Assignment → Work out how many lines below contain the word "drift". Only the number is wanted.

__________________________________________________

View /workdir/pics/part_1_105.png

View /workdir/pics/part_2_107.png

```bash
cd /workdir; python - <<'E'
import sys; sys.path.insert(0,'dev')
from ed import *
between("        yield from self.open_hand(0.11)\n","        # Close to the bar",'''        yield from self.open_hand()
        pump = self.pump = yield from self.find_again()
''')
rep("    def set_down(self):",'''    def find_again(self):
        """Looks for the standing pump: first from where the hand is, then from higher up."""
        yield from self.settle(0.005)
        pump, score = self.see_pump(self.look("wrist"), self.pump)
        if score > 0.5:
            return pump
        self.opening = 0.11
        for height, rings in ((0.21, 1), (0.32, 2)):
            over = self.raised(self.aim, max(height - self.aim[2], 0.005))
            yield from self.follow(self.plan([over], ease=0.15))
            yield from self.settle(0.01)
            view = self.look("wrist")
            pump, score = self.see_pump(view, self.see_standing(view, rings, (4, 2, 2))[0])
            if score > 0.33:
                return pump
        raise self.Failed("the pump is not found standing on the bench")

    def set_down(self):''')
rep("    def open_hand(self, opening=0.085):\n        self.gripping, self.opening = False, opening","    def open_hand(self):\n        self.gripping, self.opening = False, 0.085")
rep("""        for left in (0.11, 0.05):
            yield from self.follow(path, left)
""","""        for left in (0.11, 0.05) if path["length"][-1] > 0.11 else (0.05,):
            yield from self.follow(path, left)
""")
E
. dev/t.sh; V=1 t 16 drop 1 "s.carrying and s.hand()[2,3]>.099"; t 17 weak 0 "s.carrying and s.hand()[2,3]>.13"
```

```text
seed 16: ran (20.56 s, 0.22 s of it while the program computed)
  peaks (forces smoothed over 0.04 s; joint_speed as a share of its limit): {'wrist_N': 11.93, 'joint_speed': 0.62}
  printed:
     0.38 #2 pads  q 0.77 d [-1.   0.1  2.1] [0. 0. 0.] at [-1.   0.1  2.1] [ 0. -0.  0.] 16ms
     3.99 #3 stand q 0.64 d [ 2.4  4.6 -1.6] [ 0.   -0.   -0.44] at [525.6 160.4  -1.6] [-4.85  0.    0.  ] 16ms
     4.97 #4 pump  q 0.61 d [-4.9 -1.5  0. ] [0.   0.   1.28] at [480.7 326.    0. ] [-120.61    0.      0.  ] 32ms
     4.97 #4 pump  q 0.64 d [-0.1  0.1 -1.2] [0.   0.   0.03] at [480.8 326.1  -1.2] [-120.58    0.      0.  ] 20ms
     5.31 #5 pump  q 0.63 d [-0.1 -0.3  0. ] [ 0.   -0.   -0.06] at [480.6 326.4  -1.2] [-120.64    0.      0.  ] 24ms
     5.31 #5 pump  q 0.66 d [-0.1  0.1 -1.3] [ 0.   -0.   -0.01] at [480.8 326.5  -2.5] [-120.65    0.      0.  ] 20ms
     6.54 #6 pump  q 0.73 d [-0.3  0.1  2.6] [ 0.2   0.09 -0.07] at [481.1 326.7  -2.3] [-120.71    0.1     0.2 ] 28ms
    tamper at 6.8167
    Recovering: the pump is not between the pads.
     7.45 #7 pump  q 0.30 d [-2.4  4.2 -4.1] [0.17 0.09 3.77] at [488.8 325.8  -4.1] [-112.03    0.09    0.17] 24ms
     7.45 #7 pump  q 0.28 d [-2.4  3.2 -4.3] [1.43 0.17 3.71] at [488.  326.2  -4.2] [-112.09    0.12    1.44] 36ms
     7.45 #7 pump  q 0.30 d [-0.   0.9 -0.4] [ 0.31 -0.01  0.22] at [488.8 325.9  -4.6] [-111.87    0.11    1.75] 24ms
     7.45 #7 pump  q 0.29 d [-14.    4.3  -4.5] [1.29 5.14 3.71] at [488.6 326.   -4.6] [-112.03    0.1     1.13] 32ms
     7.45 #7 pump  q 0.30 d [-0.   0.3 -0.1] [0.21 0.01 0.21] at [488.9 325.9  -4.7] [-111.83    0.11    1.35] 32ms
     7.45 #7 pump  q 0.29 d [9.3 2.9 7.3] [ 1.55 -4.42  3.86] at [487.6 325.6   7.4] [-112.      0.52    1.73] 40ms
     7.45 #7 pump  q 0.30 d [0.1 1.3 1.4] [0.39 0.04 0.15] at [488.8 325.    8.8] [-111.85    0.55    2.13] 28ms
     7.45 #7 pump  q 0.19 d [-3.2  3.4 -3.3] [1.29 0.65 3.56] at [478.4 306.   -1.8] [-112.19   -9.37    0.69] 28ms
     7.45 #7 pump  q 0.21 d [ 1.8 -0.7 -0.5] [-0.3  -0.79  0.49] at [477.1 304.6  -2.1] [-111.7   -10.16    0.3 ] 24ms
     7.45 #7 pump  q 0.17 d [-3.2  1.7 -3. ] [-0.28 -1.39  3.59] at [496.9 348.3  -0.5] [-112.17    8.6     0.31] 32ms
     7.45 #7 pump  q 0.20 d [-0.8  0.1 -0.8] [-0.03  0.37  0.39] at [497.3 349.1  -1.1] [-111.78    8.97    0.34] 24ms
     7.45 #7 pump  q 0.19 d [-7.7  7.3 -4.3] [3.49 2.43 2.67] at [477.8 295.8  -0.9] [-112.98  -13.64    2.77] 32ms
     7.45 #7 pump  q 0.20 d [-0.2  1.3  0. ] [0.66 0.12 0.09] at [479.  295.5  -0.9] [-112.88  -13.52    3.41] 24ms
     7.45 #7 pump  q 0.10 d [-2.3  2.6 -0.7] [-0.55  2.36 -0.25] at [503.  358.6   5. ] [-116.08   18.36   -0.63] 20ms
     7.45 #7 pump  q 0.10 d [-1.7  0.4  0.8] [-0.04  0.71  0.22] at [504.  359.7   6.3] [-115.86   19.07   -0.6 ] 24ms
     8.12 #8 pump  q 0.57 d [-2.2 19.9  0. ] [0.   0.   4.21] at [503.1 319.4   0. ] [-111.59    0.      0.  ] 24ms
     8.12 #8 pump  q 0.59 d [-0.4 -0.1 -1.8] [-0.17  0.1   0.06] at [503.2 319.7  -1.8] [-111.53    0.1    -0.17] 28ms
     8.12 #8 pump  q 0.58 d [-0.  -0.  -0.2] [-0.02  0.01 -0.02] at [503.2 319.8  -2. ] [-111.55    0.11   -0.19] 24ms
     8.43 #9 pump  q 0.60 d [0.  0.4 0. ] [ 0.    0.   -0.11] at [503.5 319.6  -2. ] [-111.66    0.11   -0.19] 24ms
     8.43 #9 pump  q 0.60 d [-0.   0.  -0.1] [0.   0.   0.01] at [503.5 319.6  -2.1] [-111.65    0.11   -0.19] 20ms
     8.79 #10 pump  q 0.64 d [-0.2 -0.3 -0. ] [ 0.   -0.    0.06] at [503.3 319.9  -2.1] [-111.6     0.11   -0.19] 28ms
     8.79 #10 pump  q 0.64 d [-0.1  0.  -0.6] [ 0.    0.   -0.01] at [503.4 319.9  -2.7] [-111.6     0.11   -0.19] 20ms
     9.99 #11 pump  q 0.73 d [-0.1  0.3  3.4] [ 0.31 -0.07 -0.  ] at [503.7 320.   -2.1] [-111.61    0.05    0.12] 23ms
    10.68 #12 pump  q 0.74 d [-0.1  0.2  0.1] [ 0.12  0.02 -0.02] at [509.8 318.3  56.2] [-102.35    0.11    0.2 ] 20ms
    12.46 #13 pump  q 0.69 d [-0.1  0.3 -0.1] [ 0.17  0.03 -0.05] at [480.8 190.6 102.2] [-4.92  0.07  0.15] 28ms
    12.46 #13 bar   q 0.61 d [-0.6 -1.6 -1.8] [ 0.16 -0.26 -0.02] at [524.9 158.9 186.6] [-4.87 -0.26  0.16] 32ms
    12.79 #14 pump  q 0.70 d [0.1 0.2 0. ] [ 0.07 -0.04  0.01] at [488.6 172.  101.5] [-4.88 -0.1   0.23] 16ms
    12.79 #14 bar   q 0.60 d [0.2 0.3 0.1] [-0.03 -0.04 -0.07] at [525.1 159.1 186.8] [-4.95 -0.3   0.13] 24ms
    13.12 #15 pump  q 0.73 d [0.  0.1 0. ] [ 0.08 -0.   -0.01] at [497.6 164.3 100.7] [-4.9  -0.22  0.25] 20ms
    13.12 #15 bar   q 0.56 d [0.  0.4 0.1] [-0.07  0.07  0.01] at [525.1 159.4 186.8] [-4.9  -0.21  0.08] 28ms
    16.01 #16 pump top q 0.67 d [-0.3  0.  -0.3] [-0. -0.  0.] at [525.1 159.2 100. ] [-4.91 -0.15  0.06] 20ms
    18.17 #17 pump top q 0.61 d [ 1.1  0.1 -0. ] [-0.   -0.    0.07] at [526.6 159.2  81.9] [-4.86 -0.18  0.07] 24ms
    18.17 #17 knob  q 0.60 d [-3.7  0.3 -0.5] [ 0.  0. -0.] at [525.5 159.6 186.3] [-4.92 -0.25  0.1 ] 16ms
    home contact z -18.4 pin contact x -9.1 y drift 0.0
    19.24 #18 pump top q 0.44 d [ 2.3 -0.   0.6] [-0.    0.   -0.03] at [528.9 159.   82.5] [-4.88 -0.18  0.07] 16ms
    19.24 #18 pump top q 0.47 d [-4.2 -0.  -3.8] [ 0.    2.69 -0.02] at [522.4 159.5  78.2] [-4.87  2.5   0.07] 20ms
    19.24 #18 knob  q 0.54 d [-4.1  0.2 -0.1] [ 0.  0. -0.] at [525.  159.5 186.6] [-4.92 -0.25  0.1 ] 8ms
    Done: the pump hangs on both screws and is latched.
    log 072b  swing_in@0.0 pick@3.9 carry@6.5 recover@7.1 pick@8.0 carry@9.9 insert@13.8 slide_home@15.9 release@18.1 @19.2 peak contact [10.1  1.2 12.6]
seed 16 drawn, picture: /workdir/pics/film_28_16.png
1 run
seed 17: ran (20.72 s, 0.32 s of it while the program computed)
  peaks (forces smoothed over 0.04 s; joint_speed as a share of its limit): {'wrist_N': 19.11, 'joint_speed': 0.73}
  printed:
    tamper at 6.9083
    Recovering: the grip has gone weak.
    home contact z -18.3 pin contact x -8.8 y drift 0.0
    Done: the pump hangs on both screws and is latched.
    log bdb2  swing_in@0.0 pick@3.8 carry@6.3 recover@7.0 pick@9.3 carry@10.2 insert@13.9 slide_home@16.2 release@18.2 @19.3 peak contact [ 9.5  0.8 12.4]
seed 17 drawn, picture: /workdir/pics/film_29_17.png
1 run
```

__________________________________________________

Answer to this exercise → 2